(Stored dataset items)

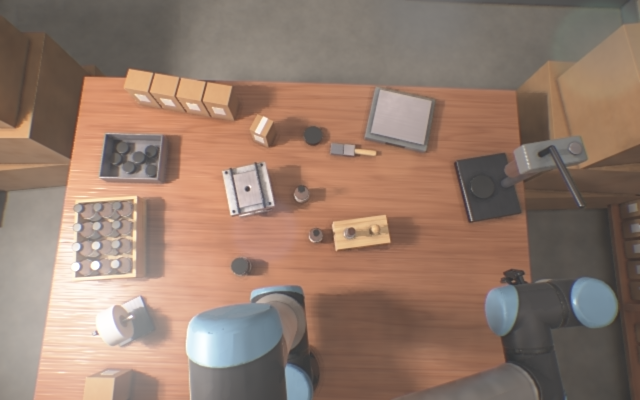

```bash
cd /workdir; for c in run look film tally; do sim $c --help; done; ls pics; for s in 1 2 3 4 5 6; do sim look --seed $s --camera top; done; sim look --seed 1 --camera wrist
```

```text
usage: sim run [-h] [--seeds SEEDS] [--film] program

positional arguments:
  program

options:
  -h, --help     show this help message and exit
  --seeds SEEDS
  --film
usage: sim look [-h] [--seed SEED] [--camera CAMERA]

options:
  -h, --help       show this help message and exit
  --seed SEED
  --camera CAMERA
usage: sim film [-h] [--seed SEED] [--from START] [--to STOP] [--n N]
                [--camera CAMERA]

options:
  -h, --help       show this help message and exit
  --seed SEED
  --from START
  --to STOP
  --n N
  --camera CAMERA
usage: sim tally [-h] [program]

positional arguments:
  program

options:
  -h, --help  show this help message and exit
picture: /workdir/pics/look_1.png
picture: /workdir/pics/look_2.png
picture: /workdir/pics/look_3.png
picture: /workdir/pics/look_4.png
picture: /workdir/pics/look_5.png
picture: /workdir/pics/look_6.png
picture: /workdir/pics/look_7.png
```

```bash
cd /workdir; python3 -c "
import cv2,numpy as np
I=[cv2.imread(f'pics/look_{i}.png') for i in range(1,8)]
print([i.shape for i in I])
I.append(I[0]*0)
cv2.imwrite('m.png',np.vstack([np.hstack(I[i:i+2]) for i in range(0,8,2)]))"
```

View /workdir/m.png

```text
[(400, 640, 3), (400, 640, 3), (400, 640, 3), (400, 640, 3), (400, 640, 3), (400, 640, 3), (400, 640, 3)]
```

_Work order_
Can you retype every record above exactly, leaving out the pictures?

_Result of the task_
```bash
cd /workdir; for c in run look film tally; do sim $c --help; done; ls pics; for s in 1 2 3 4 5 6; do sim look --seed $s --camera top; done; sim look --seed 1 --camera wrist
```

```text
usage: sim run [-h] [--seeds SEEDS] [--film] program

positional arguments:
  program

options:
  -h, --help     show this help message and exit
  --seeds SEEDS
  --film
usage: sim look [-h] [--seed SEED] [--camera CAMERA]

options:
  -h, --help       show this help message and exit
  --seed SEED
  --camera CAMERA
usage: sim film [-h] [--seed SEED] [--from START] [--to STOP] [--n N]
                [--camera CAMERA]

options:
  -h, --help       show this help message and exit
  --seed SEED
  --from START
  --to STOP
  --n N
  --camera CAMERA
usage: sim tally [-h] [program]

positional arguments:
  program

options:
  -h, --help  show this help message and exit
picture: /workdir/pics/look_1.png
picture: /workdir/pics/look_2.png
picture: /workdir/pics/look_3.png
picture: /workdir/pics/look_4.png
picture: /workdir/pics/look_5.png
picture: /workdir/pics/look_6.png
picture: /workdir/pics/look_7.png
```

```bash
cd /workdir; python3 -c "
import cv2,numpy as np
I=[cv2.imread(f'pics/look_{i}.png') for i in range(1,8)]
print([i.shape for i in I])
I.append(I[0]*0)
cv2.imwrite('m.png',np.vstack([np.hstack(I[i:i+2]) for i in range(0,8,2)]))"
```

View /workdir/m.png

```text
[(400, 640, 3), (400, 640, 3), (400, 640, 3), (400, 640, 3), (400, 640, 3), (400, 640, 3), (400, 640, 3)]
```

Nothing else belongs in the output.